Em sua carreira na Fórmula-1, o brasileiro surpreendeu o mundo pelas atuações de gala, mesmo em condições adversas e correndo com carros inferiores ao dos adversários da época.
Relembre os momentos mais marcantes da carreira do piloto:
Do berço ao kart
Ayrton Senna ganhou o primeiro kart aos quatro anos de idade. Foi o seu pai quem construiu. A primeira competição foi em uma corrida amistosa nas ruas de Campinas (SP), aos nove anos. No sorteio, garantiu a primeira pole. De 1974 a 1980, ganhou vários títulos, dentre eles paulista, brasileiro e sul-americano. Por duas vezes, foi vice-campeão mundial.
O primeiro rival
Foi no kart que Senna enfrentou seu grande adversário nas pistas: o britânico Terry Fullerton, que foi campeão do mundo. Para Ayrton, foi o maior e melhor rival. "Ele era muito experiente, rápido e consistente, um piloto completo. Era competição pura, automobilismo puro. Sem política nem dinheiro envolvido. Aprendi muito com ele"
A ascensão
Campeão da Fórmula Ford 1600, Ayrton quase desistiu da carreira para, pressionado pelo pai, tocar os negócios da família. Mas voltou às pistas. Em 1982, foi campeão inglês e europeu da Fórmula 2000.
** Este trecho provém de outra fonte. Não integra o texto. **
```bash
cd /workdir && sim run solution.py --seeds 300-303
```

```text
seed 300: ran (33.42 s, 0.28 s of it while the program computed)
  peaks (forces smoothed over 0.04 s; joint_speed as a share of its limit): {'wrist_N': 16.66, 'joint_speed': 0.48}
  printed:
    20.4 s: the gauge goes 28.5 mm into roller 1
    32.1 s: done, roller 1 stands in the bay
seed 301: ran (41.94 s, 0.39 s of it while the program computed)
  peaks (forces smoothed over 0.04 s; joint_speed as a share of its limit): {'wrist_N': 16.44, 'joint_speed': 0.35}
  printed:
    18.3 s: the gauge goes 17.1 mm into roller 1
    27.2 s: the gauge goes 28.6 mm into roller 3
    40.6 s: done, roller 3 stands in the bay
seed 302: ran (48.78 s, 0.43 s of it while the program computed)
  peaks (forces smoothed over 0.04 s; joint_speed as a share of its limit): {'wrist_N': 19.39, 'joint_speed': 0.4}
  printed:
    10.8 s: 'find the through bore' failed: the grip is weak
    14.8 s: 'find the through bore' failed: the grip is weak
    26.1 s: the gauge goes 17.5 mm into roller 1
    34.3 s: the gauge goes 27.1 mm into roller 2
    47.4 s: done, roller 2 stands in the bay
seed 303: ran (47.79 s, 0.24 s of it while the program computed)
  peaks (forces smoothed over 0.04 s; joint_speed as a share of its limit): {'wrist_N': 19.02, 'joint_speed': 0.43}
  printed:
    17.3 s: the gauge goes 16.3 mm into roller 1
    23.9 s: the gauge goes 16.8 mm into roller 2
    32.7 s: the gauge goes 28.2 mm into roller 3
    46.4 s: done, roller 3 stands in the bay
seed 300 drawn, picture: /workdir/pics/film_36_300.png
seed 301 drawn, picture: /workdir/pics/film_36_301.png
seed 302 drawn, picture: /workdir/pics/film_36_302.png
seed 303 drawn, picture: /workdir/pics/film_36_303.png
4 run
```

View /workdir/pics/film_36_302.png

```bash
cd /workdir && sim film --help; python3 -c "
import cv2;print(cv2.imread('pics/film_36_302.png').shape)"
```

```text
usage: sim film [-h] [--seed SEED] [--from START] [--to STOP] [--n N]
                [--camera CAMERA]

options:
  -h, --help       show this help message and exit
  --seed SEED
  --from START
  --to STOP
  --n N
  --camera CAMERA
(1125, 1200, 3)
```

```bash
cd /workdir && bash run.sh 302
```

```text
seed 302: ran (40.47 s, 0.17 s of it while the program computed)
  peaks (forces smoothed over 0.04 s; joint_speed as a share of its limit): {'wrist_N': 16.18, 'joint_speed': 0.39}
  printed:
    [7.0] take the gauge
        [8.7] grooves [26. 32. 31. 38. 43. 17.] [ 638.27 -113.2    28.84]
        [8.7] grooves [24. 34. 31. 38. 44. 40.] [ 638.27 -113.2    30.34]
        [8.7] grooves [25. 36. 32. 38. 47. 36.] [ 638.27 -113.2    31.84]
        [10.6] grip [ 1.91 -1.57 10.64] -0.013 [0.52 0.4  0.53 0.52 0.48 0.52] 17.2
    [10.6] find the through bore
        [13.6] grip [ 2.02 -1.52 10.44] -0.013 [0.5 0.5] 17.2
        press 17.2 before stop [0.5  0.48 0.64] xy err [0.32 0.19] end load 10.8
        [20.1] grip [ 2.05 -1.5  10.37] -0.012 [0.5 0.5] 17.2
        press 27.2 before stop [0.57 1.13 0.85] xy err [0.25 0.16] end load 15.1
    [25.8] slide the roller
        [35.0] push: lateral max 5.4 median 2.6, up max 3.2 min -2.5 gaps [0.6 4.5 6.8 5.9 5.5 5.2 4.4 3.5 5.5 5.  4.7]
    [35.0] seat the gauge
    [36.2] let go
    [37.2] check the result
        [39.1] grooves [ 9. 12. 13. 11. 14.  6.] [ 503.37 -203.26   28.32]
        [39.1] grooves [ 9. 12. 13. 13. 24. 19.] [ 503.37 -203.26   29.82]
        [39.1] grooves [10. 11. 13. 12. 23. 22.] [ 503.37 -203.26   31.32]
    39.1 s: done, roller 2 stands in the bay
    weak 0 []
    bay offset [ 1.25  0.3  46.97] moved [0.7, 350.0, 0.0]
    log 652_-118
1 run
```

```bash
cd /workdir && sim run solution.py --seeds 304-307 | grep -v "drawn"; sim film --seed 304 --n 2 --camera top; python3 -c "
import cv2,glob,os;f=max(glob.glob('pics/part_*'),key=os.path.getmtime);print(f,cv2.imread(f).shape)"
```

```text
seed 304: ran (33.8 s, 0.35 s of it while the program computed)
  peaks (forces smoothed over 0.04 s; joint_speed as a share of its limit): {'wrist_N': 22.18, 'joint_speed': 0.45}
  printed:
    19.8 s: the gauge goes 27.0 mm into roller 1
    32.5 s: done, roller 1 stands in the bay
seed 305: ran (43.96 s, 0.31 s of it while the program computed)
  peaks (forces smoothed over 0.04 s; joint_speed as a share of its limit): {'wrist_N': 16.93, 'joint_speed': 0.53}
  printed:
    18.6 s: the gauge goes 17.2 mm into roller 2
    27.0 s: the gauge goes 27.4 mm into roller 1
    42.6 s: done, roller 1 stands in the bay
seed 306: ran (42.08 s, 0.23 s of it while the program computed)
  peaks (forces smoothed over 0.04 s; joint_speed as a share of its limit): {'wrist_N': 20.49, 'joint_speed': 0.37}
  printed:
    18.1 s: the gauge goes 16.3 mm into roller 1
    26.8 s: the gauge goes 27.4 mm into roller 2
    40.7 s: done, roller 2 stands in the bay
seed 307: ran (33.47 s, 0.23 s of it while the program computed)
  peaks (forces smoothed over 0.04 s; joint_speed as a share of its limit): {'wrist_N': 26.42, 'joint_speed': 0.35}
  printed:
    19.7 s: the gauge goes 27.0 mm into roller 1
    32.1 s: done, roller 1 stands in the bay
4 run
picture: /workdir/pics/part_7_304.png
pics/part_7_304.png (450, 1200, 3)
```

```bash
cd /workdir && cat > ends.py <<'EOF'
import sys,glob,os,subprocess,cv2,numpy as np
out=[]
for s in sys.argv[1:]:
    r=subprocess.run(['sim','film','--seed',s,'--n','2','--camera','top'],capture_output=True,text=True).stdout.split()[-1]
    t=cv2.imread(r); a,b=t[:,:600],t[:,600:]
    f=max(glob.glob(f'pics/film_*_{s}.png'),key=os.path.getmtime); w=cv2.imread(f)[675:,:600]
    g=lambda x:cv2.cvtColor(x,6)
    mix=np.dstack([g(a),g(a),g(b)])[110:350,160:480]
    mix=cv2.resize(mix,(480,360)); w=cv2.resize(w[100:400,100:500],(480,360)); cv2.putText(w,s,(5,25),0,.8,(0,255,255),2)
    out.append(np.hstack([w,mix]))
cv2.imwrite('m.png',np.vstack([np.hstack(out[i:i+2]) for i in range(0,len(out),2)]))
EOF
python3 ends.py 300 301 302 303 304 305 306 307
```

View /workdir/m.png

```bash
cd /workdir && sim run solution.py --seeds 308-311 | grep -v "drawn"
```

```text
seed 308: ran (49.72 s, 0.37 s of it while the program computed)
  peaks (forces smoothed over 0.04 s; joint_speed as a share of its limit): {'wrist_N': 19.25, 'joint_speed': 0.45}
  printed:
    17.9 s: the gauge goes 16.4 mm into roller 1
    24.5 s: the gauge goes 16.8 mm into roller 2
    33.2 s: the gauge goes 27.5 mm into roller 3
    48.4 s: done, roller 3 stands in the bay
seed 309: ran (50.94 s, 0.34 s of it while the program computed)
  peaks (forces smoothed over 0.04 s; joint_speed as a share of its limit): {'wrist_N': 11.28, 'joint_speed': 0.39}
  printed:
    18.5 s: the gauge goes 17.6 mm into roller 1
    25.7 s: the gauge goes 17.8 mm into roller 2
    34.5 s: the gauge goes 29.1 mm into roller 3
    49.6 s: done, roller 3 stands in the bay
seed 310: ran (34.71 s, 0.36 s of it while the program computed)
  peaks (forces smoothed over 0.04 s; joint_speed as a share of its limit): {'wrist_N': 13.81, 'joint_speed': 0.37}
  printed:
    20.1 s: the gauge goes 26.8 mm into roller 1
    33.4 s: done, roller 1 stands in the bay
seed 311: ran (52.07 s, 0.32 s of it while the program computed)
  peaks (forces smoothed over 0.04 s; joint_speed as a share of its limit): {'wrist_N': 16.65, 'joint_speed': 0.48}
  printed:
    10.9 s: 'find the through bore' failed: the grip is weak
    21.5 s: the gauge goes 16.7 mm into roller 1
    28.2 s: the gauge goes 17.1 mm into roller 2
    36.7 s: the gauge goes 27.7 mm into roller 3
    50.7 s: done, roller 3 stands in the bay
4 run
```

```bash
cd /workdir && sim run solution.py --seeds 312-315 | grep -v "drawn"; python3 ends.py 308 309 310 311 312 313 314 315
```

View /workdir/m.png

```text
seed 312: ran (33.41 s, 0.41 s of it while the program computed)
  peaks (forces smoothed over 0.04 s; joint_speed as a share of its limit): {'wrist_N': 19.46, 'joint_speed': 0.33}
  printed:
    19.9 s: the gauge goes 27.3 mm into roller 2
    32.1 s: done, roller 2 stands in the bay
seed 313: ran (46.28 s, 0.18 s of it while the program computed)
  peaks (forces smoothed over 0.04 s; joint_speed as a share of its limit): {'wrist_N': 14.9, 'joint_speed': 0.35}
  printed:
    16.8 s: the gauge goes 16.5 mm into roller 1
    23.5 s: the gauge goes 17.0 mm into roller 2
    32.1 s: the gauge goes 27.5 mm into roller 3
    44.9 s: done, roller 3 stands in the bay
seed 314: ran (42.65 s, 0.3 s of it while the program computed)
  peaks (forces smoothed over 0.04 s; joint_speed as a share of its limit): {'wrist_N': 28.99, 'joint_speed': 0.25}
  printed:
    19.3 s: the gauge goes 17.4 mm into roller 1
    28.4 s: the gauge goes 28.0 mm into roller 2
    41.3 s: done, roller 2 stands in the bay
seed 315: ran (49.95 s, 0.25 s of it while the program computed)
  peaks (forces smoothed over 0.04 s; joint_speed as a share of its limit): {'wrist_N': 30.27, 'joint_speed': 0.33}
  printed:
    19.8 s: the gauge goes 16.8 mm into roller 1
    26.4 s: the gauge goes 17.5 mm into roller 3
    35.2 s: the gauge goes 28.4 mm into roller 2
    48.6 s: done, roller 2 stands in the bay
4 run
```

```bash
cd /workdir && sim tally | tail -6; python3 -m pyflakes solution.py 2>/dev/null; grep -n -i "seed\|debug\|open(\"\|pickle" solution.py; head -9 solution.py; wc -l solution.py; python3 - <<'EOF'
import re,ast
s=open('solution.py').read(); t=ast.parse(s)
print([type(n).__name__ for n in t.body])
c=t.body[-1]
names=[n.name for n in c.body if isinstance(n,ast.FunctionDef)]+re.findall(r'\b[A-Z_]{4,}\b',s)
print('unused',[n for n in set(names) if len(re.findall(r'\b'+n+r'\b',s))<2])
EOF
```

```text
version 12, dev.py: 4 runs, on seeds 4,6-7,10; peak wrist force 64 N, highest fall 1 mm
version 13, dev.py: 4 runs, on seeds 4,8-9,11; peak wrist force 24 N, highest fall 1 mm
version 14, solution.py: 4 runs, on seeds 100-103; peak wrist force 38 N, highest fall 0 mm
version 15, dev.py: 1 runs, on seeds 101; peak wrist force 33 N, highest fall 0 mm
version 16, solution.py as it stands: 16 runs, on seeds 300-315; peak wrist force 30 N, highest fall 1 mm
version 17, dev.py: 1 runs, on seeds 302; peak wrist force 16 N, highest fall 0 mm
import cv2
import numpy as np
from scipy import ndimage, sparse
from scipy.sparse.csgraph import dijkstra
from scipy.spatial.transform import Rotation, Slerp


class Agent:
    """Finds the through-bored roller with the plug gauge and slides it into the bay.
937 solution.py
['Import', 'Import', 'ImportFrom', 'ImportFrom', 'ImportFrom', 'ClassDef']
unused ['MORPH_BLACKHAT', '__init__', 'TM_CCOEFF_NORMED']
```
No ano seguinte, na Fórmula-3, bateu todos os recordes. Venceu com pole e volta mais rápida as nove primeiras corridas do ano. Fez Silverstone ser apelidada de "Silvastone", em referência ao seu sobrenome. Estava pronto para um desafio maior: a Fórmula-1.
O primeiro teste
A primeira vez de Senna no cockpit de um carro de Fórmula-1 foi em 19 de julho de 1983, em Donington Park. Frank Williams o convidou para dar uma volta no carro de sua equipe. Ayrton ouviu as instruções e partiu. Deu uma volta para sentir o carro. E logo depois voou, a ponto de bater o recorde da pista. "Ficamos perplexos", disse Frank.
A estreia
Novato, Senna precisava começar de baixo. Assinou com a Toleman, após testar com Williams, Brabham e McLaren. Marcou seu primeiro ponto na segunda corrida. Era 7 de abril de 1984 em Kyalami, na África do Sul. O desgaste para garantir o resultado foi tamanho que precisou ser retirado do carro e levado ao hospital, com espasmos musculares. Passou, então, a focar na preparação física, com auxílio de Nuno Cobra.
Show em Mônaco
Nas ruas estreitas de Mônaco, uma pilotagem arrojada e debaixo de chuva apresentou Ayrton ao mundo. Largou em 13º e fez ultrapassagens em série. Era segundo e diminuía a diferença para o líder, Alain Prost, da McLaren.
Mas o diretor de prova interrompeu a corrida — especula-se que para favorecer o francês, que ficou com a vitória e apenas metade dos pontos, já que a prova foi suspensa. Em segundo, Ayrton conquistou seu primeiro pódio. No fim do ano, Prost perderia o título mundial para o companheiro Niki Lauda por meio ponto.
O gostinho da primeira vez
Após terminar a temporada de 1984 em nono lugar, com 13 pontos, Senna assinou com a Lotus. Em 21 de abril de 1985, no circuito de Estoril, em Portugal, fez a primeira pole e garantiu a primeira vitória, na chuva. Ele venceria outra vez na Bélgica, também em pista molhada, fechando o ano com sete poles, seis pódios e um honroso quarto lugar no campeonato.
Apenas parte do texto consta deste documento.